For digital content, there is an exception worth knowing. If the consumer expressly consents to delivery starting before the 14-day period ends, and acknowledges they thereby lose their cancellation right, you can start delivering immediately and the right is waived. This is how streaming services and instant download platforms operate. But the consent has to be explicit and informed - a buried checkbox in your checkout flow that most customers will not read is unlikely to satisfy the requirement.

For services, a similar exception applies: if you start performing the service within the 14-day period at the consumer's express request, they can cancel but must pay for the proportion of the service already delivered. Your T&Cs should clearly explain this and include the required consent mechanism at checkout.

Pre-contract information requirements

Schedule 2 of the Consumer Contracts Regulations 2013 lists the information you must give consumers before they are bound by the contract.

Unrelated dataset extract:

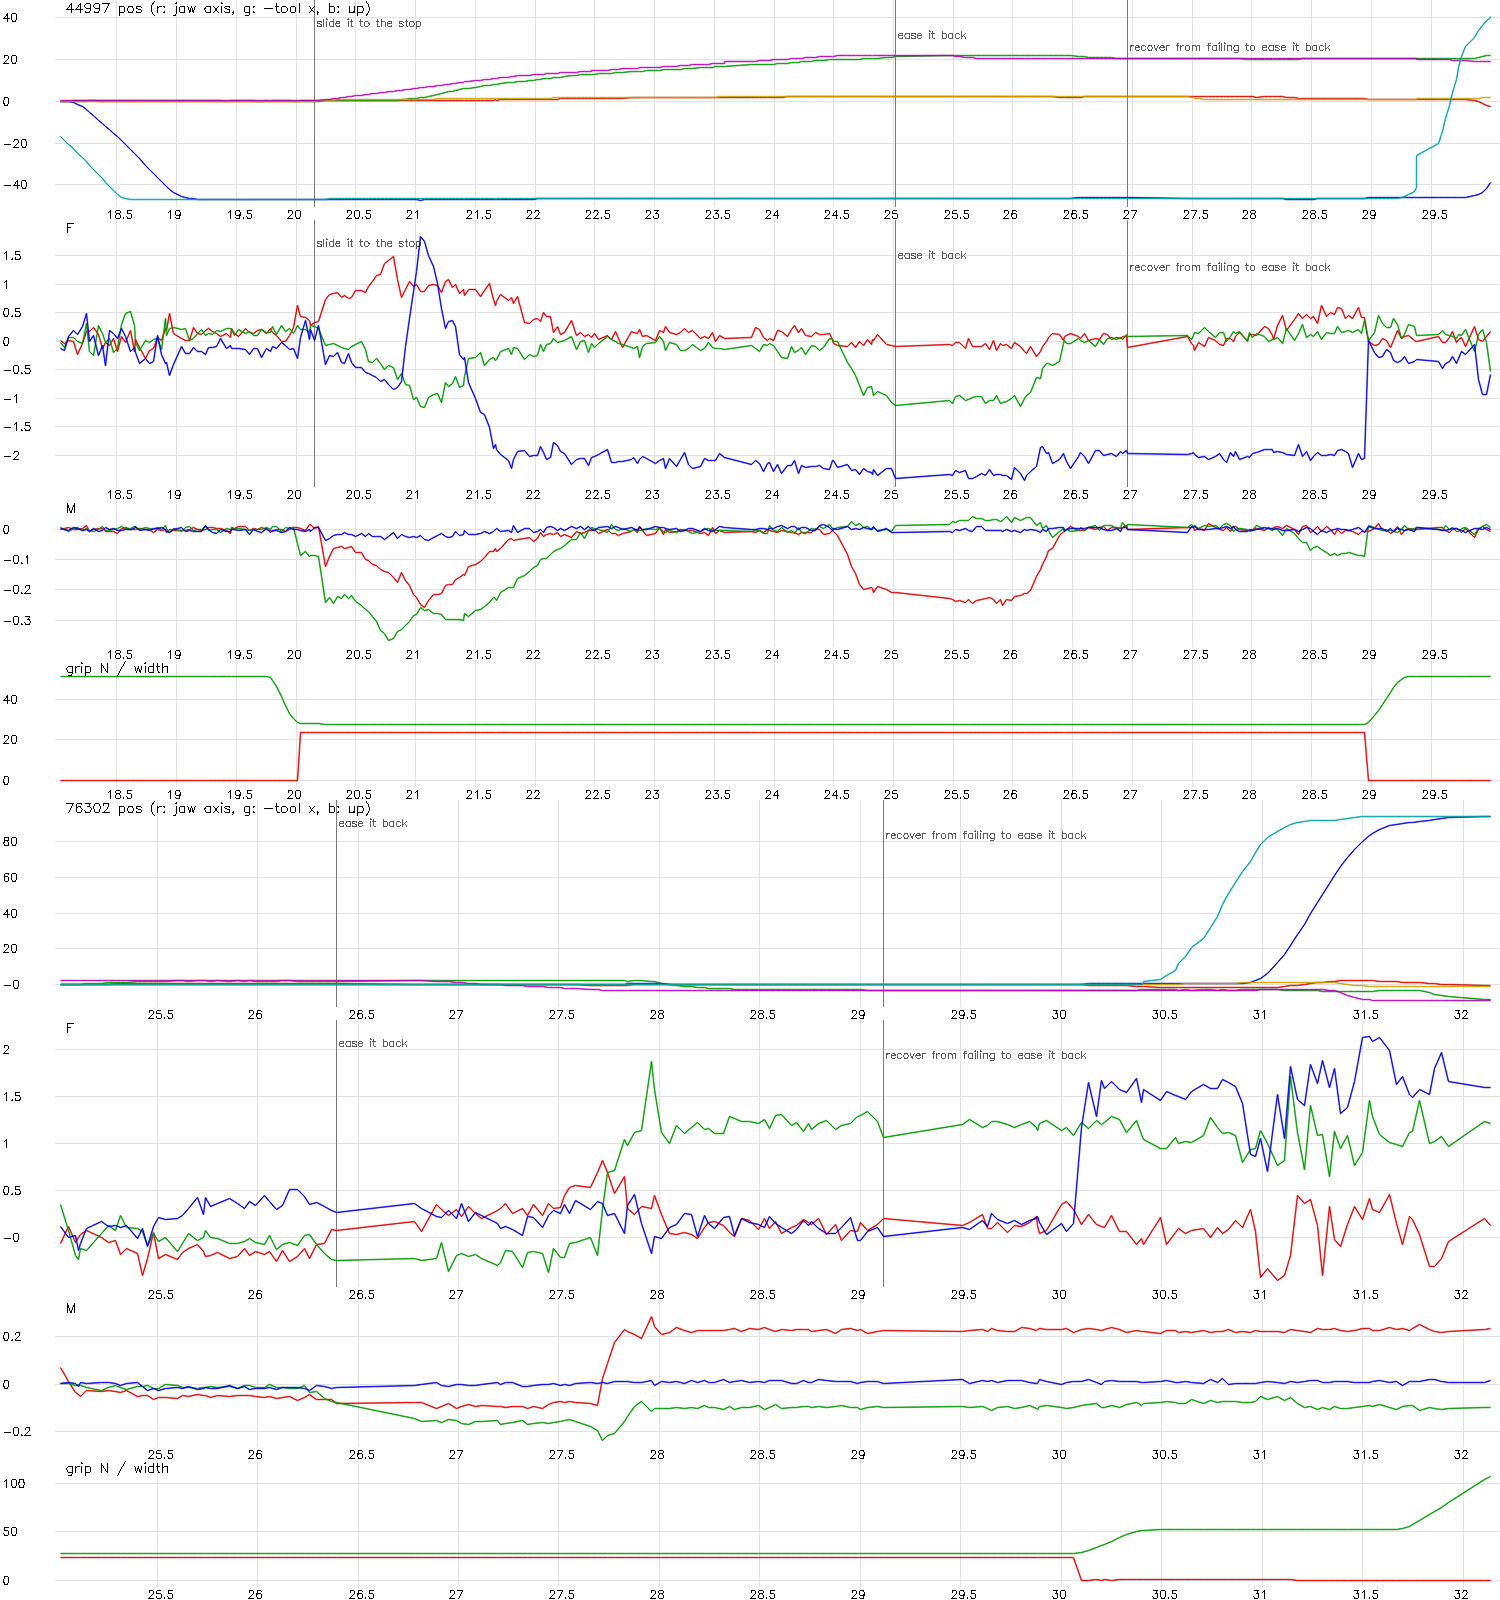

This is a long list - 24 items - but the key ones for most businesses are: the main characteristics of the goods or services, your identity and address, the total price (including taxes), delivery costs, the cancellation right and how to exercise it, and the duration of the contract if it is ongoing.

The way this usually works in practice is through a combination of your Terms and Conditions and your checkout page. The T&Cs do the heavy lifting on cancellation rights and contract terms; the checkout page shows the final price with all charges. Both need to be in place for you to have properly complied.

The plain language requirement

The Consumer Rights Act requires that written terms in consumer contracts be transparent - meaning they must be in plain and intelligible language. This is not a soft aspiration. An unfair terms assessment under Part 2 of the Act excludes the "core terms" of a contract (price and main subject matter) from the fairness test, but only if those terms are transparent and prominent. If they are buried in jargon, that exemption may not apply.

This is why copying T&Cs from a larger company is risky even beyond the obvious issues with different trading practices. Large businesses often have legal terms drafted with specific exemptions in mind that only make sense given their particular operations. Dropped into a different context, those same clauses may not achieve what you think they do - and the plain language test may trip them up entirely.

Distance selling and returns policies

A lot of smaller e-commerce businesses get their returns policies wrong not because they are trying to deceive anyone, but because they genuinely do not know what the law requires. Some believe that "sale items cannot be returned" is a universal rule. It is not. The 14-day cancellation right applies regardless of whether an item was discounted. Some believe that personalised or custom-made goods cannot be returned at all. That one is true - there is a specific exemption for goods made to the consumer's specification - but it has to be communicated correctly before the sale.

Your T&Cs should set out your returns policy clearly, explain which goods fall within the statutory exemptions and why, and give consumers a clear process for exercising their cancellation right. Providing a model cancellation form (as set out in the Regulations) is good practice even if consumers rarely use it.

For more on how these rules interact with running an online shop, see our full guide to e-commerce and UK consumer law. And if you are thinking about what your T&Cs need to do to actually protect your business - rather than just tick a legal box - take a look at how Terms and Conditions protect your business (and when they do not).

What this means practically

You cannot use your T&Cs to take away rights that consumers have by law. You can use them to add clarity, to explain your processes, and to set the terms of B2B relationships where the Consumer Rights Act does not apply. But for consumer-facing businesses, the Act sets a floor below which you cannot go.

Get the basics right: be honest about what you are selling, provide the required pre-contract information, make the cancellation right clear, and do not include clauses that try to exclude liability for your own negligence or override statutory rights. A solicitor reviewing your T&Cs once a year is far cheaper than a CMA investigation or a County Court claim for breach of implied terms.